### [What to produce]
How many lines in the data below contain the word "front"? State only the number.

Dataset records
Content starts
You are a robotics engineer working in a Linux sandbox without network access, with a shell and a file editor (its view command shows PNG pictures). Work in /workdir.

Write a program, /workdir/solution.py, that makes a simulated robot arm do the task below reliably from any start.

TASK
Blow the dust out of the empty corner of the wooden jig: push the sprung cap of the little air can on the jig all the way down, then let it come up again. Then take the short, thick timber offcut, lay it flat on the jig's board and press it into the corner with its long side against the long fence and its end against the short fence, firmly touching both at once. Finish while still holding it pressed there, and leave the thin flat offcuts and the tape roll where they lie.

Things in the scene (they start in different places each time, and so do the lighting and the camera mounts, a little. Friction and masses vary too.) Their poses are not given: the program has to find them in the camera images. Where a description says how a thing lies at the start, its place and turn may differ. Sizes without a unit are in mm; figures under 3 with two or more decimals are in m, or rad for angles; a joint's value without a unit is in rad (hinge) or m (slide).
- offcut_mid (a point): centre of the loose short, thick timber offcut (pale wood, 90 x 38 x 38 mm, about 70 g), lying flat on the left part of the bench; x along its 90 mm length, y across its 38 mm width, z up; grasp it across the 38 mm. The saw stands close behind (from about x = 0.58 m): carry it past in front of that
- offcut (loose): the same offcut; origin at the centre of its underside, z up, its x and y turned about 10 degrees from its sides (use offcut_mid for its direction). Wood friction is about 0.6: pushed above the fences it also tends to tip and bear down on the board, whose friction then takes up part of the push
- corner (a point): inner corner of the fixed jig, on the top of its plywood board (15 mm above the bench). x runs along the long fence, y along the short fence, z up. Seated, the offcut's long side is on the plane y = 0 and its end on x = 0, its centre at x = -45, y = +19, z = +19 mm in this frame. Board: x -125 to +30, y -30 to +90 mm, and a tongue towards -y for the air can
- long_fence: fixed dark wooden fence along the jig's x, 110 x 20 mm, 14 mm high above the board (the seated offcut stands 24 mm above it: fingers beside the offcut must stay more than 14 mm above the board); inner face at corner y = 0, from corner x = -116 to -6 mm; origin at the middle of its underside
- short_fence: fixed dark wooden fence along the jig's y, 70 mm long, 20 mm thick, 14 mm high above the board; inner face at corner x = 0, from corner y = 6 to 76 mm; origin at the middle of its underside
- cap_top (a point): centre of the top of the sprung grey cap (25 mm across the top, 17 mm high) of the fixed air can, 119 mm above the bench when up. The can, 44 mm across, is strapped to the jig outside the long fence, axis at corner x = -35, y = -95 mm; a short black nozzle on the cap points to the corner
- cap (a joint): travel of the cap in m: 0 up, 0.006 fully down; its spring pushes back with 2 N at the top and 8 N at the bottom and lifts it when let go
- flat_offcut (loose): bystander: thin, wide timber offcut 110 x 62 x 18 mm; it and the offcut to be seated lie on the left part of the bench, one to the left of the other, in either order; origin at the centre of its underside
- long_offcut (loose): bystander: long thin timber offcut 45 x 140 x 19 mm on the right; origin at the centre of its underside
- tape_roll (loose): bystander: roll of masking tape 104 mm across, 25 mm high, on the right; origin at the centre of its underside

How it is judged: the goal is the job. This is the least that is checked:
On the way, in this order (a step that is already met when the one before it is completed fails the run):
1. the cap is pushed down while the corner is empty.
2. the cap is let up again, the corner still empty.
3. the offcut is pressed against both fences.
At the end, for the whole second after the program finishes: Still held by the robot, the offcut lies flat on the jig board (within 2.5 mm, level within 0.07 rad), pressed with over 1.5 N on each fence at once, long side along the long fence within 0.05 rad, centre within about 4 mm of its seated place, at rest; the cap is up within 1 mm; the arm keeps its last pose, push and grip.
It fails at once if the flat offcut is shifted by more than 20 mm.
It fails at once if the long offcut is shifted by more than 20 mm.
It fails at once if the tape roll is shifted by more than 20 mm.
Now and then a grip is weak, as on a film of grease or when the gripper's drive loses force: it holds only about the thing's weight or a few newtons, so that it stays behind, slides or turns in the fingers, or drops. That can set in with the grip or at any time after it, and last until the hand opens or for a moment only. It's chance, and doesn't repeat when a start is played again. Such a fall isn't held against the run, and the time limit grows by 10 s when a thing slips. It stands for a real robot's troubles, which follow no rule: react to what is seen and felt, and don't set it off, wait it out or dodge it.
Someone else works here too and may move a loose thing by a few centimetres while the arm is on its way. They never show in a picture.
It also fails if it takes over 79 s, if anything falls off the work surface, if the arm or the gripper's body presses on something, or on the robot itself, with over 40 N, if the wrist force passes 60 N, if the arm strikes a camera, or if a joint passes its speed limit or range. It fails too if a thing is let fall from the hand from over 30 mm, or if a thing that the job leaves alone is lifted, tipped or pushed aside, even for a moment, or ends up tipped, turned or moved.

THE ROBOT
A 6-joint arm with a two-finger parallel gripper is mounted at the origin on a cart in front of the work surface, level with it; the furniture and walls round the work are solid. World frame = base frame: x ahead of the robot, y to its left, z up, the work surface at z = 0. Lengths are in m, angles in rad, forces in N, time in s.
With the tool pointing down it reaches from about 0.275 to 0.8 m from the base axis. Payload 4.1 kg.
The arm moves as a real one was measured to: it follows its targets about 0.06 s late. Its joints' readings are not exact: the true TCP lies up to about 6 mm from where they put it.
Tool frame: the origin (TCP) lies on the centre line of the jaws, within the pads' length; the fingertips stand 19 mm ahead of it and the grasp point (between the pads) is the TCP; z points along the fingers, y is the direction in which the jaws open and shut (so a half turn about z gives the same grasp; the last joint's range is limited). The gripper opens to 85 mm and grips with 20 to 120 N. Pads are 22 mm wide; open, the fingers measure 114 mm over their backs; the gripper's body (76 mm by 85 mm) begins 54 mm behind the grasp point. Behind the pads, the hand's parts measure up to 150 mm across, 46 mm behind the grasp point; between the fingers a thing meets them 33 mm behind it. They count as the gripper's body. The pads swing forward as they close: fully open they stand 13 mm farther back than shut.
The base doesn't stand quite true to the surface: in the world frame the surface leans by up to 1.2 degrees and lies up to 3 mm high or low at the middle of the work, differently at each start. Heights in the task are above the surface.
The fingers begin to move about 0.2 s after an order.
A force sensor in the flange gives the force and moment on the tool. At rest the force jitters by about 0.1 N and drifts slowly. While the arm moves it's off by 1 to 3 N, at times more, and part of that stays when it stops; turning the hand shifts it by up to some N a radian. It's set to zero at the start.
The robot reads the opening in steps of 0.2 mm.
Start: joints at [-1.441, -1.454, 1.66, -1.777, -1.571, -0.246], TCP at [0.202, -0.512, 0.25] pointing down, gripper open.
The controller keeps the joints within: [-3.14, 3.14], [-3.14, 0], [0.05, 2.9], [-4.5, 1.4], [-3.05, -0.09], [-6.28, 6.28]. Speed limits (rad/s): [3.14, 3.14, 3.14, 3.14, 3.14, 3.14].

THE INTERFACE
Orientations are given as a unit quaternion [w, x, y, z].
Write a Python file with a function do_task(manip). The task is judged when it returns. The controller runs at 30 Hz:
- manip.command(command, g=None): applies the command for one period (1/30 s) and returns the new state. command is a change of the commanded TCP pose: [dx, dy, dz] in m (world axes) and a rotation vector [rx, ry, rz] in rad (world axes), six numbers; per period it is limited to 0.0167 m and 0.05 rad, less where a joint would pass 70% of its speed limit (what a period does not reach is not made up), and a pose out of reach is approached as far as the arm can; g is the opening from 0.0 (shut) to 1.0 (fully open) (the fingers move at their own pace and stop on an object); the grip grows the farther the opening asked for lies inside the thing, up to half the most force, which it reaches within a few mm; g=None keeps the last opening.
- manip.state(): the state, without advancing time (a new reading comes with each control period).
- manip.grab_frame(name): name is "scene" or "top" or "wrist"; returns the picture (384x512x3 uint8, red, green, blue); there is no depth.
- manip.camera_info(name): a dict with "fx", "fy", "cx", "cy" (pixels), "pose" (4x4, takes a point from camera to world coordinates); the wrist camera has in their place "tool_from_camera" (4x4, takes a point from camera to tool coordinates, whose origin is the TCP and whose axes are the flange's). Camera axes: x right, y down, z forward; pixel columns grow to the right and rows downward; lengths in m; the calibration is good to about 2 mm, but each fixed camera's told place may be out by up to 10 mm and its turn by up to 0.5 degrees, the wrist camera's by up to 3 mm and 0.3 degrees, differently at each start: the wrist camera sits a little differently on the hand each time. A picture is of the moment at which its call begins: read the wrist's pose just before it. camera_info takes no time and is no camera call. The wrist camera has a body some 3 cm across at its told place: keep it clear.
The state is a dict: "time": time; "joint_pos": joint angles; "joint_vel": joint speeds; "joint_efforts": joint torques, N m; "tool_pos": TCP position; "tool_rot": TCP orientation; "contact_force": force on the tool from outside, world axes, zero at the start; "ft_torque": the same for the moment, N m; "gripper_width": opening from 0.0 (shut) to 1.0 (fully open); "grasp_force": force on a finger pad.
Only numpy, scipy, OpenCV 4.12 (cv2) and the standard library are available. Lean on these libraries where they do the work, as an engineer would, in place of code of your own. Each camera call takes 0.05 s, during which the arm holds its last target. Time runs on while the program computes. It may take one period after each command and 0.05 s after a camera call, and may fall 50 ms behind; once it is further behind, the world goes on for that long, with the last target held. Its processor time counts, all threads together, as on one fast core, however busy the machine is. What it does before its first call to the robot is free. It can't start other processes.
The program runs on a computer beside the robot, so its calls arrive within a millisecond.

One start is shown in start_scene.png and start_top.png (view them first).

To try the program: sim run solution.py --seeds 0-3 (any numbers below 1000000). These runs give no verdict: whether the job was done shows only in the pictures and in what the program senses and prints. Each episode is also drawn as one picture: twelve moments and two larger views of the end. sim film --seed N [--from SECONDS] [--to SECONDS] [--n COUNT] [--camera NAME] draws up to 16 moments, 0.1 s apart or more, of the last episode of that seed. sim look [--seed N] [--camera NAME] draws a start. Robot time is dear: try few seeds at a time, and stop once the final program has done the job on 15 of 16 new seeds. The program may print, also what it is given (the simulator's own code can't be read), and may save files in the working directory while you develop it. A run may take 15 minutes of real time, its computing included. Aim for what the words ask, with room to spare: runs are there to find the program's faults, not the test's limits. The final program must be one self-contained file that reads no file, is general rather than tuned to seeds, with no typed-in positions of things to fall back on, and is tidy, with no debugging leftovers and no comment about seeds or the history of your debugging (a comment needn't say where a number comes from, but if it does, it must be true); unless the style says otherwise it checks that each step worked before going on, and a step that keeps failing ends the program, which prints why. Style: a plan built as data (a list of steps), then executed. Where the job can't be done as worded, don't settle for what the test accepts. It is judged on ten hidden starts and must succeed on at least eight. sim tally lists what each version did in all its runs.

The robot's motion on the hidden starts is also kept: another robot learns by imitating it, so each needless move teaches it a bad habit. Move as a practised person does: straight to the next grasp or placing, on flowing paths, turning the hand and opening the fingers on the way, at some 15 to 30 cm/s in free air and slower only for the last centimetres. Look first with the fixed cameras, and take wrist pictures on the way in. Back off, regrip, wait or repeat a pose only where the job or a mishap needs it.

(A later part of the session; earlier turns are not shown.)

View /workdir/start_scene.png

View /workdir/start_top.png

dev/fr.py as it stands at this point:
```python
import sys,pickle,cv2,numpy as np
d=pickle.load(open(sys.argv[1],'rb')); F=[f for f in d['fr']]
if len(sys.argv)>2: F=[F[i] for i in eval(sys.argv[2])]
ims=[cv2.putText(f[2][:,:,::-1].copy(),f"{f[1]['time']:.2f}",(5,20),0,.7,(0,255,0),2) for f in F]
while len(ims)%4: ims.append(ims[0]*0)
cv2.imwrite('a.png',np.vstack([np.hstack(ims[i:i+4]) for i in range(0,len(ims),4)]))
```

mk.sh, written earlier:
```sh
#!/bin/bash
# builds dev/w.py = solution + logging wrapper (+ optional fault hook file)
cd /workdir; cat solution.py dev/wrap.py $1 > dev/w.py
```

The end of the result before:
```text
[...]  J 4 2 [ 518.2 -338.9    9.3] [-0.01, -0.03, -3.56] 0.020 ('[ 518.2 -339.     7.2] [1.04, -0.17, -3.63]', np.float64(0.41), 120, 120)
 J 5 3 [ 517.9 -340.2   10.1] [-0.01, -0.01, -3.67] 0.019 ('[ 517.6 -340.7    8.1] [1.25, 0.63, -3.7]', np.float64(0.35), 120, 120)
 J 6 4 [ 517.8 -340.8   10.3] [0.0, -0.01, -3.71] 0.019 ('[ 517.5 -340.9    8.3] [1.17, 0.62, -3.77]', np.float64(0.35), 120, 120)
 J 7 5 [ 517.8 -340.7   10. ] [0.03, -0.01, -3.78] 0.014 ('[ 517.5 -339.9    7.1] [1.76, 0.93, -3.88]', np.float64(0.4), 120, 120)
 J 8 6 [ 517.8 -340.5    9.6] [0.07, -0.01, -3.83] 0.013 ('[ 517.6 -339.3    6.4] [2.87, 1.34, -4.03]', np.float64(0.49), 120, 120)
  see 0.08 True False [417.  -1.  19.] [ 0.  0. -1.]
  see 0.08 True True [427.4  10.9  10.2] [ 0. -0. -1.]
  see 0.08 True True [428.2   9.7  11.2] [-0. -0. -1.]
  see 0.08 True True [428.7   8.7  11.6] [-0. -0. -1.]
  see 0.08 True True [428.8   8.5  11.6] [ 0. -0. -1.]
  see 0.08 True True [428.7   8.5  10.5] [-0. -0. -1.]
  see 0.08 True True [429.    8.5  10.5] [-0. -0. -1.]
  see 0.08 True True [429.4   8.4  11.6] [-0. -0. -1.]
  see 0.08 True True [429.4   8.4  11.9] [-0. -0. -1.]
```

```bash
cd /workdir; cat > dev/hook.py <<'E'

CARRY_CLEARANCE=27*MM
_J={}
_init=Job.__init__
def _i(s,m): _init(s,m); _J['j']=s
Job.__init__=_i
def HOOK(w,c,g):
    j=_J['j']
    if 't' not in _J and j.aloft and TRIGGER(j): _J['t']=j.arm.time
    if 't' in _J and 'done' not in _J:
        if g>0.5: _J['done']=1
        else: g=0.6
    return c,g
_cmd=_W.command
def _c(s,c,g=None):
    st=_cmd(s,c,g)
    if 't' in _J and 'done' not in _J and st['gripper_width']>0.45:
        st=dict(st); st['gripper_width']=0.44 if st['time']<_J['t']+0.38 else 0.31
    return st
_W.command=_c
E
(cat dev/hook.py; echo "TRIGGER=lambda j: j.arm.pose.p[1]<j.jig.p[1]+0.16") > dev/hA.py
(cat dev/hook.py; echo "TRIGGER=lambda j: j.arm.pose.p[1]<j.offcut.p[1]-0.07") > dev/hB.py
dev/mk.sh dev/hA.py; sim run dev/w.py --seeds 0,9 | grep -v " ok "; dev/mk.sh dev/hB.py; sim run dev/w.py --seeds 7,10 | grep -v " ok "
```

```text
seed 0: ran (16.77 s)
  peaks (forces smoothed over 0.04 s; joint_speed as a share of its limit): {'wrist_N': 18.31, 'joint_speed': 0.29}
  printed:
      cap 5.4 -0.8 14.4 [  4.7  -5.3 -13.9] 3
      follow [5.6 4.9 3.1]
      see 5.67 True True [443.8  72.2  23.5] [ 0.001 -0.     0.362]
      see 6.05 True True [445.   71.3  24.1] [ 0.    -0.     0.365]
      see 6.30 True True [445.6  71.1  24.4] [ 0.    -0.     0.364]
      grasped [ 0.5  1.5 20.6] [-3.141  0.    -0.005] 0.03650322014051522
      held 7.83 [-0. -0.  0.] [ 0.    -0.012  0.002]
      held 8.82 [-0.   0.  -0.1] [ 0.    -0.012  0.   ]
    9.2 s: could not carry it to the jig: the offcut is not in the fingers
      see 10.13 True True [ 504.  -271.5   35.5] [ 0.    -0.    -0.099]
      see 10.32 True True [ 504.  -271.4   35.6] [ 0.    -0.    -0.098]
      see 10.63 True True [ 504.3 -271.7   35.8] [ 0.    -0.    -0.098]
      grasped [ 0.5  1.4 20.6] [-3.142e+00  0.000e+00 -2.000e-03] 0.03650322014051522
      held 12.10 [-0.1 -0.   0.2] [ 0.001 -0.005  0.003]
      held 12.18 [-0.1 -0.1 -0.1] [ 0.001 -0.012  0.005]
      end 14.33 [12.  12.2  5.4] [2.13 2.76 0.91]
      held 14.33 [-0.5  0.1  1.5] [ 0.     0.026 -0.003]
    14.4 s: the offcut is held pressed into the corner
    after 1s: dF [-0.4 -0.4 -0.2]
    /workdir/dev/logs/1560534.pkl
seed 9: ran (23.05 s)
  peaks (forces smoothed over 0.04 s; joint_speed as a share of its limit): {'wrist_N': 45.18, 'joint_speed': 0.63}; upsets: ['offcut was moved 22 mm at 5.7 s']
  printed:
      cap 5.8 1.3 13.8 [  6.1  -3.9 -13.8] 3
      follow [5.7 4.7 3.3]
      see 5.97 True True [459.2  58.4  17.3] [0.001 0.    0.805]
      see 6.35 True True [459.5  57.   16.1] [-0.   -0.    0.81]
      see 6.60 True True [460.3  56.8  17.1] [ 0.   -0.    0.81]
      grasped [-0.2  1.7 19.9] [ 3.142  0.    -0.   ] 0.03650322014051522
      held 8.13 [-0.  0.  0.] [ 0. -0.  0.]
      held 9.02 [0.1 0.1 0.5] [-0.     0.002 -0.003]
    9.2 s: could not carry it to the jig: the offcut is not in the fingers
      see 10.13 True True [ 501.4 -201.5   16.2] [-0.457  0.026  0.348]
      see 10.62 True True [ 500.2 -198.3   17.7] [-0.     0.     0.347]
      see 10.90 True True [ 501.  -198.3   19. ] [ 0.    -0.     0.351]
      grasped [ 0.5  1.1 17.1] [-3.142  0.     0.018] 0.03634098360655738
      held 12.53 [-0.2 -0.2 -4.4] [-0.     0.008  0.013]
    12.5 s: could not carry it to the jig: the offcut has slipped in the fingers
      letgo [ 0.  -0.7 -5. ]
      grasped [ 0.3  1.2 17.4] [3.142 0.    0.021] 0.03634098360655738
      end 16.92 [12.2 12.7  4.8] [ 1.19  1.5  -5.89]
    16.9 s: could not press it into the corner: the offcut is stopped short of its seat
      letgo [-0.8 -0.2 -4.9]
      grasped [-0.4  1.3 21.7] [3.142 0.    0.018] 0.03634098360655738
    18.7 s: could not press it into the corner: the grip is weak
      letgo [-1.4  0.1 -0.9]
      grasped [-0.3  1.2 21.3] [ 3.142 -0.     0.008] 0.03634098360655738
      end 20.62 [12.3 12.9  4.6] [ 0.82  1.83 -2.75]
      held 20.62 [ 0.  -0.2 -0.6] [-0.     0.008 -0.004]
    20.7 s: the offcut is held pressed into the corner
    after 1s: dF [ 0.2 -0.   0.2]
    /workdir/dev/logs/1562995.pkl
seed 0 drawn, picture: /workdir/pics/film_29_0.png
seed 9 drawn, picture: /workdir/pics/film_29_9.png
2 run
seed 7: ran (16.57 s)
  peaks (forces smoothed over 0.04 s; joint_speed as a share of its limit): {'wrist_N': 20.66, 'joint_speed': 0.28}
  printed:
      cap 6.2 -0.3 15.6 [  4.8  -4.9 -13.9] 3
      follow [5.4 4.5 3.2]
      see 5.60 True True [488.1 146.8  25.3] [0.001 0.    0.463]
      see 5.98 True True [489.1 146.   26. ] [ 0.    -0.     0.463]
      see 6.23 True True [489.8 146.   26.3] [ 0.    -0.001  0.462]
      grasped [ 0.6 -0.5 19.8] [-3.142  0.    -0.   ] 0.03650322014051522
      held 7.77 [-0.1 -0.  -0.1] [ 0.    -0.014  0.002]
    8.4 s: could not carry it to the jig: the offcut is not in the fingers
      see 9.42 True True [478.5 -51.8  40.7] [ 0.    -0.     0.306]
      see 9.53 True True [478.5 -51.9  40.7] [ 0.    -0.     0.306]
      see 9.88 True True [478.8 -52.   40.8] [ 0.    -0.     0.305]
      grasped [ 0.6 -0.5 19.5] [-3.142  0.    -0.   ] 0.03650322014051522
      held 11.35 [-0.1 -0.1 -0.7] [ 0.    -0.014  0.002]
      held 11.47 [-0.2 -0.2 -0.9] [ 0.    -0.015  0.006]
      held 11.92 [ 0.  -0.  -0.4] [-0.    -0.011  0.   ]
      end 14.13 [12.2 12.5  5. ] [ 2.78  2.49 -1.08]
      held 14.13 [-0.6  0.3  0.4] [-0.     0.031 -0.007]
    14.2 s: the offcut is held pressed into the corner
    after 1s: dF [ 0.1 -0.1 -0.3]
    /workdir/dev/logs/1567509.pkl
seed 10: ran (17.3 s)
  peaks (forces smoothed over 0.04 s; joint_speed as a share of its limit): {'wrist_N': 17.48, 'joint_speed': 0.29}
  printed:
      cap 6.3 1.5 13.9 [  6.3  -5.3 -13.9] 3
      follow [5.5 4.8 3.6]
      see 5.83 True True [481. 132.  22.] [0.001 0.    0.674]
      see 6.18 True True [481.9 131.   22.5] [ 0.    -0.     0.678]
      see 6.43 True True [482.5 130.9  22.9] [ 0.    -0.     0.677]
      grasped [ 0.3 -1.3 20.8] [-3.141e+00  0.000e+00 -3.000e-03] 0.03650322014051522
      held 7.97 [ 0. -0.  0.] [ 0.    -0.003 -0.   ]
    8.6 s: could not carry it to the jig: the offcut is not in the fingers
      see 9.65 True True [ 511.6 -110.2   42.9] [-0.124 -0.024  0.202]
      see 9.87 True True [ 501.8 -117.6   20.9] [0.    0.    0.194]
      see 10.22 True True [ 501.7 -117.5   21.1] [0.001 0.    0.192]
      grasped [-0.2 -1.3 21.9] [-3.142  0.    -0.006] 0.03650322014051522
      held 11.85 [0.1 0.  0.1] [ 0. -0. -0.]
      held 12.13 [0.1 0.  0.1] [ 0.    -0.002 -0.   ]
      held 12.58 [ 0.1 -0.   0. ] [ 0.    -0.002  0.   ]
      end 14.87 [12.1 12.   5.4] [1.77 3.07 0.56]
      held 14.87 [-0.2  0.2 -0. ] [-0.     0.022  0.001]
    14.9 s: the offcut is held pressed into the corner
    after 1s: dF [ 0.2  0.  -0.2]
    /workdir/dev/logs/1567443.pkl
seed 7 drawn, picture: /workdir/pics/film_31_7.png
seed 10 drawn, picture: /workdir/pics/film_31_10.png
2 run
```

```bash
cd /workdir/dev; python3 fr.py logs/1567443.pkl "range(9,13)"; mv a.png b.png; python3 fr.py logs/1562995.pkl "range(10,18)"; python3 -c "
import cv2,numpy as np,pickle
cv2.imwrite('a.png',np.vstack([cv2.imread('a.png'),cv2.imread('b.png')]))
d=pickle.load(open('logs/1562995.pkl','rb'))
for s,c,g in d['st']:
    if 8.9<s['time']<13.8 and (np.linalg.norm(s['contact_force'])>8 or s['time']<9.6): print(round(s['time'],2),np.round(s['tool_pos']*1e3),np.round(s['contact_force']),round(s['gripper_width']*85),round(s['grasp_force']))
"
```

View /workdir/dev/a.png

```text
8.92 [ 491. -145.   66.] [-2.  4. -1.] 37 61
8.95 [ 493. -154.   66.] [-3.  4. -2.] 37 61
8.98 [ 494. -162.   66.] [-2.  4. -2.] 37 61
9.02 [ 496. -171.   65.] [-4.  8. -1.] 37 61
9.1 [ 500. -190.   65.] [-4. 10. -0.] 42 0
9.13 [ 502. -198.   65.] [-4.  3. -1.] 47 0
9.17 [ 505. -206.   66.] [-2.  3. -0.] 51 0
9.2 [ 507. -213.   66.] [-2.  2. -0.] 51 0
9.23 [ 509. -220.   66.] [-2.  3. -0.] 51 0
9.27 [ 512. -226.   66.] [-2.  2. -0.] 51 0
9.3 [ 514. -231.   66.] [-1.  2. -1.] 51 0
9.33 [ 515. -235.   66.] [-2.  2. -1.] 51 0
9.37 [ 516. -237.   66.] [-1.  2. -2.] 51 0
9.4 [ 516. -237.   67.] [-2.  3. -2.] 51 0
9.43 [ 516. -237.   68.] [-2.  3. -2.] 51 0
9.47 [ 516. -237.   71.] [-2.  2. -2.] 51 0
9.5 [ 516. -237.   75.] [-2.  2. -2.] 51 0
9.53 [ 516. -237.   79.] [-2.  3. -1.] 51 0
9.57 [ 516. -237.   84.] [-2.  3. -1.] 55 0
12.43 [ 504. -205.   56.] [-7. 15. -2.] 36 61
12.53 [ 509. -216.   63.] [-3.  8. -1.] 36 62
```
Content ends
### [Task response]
2